The SEC permits oil and gas companies to disclose in their filings with the SEC only proved reserves, which are reserve estimates that geological and engineering data demonstrate with reasonable certainty to be recoverable in future years from known reservoirs under existing economic and operating conditions. St. Mary uses in this press release the terms “probable” and “possible” reserves, which SEC guidelines prohibit from being included in filings with the SEC. Probable reserves are unproved reserves which are more likely than not to be recoverable. Possible reserves are unproved reserves which are less likely to be recoverable than probable reserves.
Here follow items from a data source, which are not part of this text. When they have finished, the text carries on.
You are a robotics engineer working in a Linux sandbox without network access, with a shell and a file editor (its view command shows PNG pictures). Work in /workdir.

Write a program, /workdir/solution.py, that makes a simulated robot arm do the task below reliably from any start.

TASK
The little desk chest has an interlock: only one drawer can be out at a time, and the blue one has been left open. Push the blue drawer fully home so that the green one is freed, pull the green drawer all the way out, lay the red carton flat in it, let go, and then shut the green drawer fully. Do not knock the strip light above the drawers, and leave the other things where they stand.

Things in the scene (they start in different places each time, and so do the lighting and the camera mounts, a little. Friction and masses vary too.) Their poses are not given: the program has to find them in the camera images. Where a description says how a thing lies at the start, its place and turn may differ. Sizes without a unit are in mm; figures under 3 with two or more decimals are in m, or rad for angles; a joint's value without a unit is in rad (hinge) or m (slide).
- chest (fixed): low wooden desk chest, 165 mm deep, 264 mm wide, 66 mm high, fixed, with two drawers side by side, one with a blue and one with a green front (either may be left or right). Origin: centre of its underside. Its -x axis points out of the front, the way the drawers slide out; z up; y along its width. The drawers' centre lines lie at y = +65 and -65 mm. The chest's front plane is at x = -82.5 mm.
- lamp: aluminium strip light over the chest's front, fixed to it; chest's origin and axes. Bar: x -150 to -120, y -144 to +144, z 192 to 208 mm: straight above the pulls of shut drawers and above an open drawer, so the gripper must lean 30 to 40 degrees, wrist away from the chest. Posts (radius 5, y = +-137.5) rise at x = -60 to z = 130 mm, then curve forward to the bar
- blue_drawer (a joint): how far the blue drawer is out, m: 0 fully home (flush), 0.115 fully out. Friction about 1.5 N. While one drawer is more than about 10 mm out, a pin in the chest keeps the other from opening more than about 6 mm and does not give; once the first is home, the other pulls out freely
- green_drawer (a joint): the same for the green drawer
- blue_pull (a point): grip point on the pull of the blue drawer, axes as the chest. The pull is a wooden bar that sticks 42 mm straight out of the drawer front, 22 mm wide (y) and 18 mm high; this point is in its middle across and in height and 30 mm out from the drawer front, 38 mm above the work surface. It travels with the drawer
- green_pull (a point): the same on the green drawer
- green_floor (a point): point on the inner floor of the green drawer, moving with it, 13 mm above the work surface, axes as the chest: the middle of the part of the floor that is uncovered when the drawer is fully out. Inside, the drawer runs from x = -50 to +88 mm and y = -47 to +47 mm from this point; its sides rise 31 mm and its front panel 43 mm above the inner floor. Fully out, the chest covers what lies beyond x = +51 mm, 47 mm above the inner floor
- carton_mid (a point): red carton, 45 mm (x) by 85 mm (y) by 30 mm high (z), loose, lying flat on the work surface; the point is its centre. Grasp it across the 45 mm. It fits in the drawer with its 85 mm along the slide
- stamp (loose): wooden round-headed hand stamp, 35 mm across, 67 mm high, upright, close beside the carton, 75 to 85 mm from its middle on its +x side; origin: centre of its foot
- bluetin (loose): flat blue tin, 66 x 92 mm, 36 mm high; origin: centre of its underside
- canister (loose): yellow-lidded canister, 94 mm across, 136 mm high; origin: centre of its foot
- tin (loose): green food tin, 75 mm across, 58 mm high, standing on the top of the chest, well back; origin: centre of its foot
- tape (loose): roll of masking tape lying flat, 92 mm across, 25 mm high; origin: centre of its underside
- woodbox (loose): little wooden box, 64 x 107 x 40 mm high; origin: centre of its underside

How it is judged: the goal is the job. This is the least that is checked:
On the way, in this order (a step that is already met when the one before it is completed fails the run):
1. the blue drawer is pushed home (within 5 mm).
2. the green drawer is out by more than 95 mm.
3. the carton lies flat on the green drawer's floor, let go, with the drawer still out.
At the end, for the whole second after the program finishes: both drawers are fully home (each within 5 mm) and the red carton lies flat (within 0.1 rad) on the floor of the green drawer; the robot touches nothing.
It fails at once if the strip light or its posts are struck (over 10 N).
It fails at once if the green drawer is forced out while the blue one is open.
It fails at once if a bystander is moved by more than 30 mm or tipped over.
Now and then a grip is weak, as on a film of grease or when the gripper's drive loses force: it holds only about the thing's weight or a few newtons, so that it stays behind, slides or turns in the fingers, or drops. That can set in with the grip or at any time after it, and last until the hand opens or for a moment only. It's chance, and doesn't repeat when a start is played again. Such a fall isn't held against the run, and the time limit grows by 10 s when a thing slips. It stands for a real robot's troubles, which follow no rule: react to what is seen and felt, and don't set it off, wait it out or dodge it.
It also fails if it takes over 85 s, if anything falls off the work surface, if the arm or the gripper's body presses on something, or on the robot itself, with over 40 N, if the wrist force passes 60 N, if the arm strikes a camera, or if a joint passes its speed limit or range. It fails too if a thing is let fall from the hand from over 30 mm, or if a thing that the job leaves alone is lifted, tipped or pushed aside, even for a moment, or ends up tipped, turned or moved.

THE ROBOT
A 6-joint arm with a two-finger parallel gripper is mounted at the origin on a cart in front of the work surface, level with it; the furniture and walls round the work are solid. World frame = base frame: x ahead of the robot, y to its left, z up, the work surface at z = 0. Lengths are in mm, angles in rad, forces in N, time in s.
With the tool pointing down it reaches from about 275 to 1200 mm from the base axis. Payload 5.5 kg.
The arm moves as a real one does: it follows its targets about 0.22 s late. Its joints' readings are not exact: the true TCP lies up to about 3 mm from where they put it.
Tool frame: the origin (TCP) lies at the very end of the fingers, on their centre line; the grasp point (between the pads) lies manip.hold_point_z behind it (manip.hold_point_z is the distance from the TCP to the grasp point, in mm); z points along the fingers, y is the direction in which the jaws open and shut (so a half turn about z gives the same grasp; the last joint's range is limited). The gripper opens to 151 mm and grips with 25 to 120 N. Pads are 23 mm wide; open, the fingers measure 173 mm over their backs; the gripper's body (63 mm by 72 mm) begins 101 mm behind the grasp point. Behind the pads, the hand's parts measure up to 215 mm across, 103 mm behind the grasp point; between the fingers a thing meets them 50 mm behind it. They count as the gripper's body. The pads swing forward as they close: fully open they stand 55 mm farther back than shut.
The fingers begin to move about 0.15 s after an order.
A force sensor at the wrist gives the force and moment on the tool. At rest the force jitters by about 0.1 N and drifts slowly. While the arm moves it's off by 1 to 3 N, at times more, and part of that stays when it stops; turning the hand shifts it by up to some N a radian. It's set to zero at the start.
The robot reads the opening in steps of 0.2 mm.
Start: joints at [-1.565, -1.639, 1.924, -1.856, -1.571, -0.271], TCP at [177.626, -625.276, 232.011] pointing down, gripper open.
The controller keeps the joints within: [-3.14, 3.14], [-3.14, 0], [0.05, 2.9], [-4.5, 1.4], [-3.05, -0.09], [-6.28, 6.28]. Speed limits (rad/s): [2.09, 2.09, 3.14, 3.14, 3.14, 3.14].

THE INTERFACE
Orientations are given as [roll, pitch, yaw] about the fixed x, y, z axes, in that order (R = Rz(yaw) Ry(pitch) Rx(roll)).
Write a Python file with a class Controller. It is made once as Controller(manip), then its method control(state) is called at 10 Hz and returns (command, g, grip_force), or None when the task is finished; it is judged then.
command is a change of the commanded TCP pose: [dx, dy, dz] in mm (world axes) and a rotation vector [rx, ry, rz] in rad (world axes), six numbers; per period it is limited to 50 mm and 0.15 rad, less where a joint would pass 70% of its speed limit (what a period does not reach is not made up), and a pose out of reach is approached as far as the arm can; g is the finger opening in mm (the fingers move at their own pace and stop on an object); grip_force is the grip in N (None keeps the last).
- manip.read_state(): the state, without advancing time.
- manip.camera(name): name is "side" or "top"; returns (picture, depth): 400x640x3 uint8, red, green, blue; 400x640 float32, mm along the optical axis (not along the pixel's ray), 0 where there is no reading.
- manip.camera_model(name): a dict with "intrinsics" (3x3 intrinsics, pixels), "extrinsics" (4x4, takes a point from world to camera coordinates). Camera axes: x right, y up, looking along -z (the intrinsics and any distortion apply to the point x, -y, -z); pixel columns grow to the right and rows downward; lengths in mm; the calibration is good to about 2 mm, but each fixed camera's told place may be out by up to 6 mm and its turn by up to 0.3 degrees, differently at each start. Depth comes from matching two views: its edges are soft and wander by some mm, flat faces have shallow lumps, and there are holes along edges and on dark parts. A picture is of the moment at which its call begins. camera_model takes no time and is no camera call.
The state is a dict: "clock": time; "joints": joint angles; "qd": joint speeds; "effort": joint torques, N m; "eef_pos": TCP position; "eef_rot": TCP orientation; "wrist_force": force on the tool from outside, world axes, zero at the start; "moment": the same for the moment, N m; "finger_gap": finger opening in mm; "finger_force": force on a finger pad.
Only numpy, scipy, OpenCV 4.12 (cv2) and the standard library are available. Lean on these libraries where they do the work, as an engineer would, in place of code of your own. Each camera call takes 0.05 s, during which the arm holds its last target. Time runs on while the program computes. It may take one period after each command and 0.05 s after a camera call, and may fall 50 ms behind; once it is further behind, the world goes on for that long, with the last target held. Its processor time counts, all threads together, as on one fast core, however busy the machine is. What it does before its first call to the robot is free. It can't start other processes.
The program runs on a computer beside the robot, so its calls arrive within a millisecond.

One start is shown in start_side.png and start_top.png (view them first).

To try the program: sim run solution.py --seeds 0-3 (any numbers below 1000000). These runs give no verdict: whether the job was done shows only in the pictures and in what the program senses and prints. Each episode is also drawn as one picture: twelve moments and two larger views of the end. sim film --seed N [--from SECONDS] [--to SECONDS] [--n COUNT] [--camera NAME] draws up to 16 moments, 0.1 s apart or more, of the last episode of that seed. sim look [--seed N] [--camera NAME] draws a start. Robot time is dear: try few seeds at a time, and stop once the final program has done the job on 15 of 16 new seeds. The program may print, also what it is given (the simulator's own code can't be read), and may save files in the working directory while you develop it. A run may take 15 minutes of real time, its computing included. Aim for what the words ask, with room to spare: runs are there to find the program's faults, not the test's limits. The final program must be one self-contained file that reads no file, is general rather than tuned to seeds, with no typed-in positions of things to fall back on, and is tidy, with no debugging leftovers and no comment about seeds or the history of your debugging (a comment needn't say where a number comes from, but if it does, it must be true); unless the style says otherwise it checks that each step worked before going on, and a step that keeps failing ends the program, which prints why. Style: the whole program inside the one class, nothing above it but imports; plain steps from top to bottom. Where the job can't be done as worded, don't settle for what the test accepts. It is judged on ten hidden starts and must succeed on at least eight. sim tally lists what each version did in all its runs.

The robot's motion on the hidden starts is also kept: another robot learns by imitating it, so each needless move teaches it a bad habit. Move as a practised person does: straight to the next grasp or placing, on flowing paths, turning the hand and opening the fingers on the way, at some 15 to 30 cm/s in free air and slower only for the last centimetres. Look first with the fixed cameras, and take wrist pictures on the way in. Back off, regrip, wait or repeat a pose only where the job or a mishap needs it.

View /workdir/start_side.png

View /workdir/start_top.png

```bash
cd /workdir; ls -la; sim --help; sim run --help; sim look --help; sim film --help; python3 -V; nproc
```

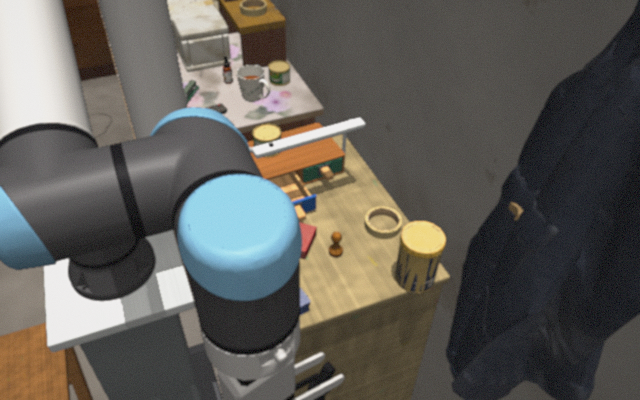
Estimates of probable and possible reserves which may potentially be recoverable through additional drilling or recovery techniques are by their nature more uncertain than estimates of proved reserves and accordingly are subject to substantially greater risk of not actually being realized by the Company. In addition, our production forecasts and expectations for future periods are dependent upon many assumptions, including estimates of production decline rates from existing wells and the undertaking and outcome of future drilling activity, which may be affected by significant commodity price declines or drilling cost increases.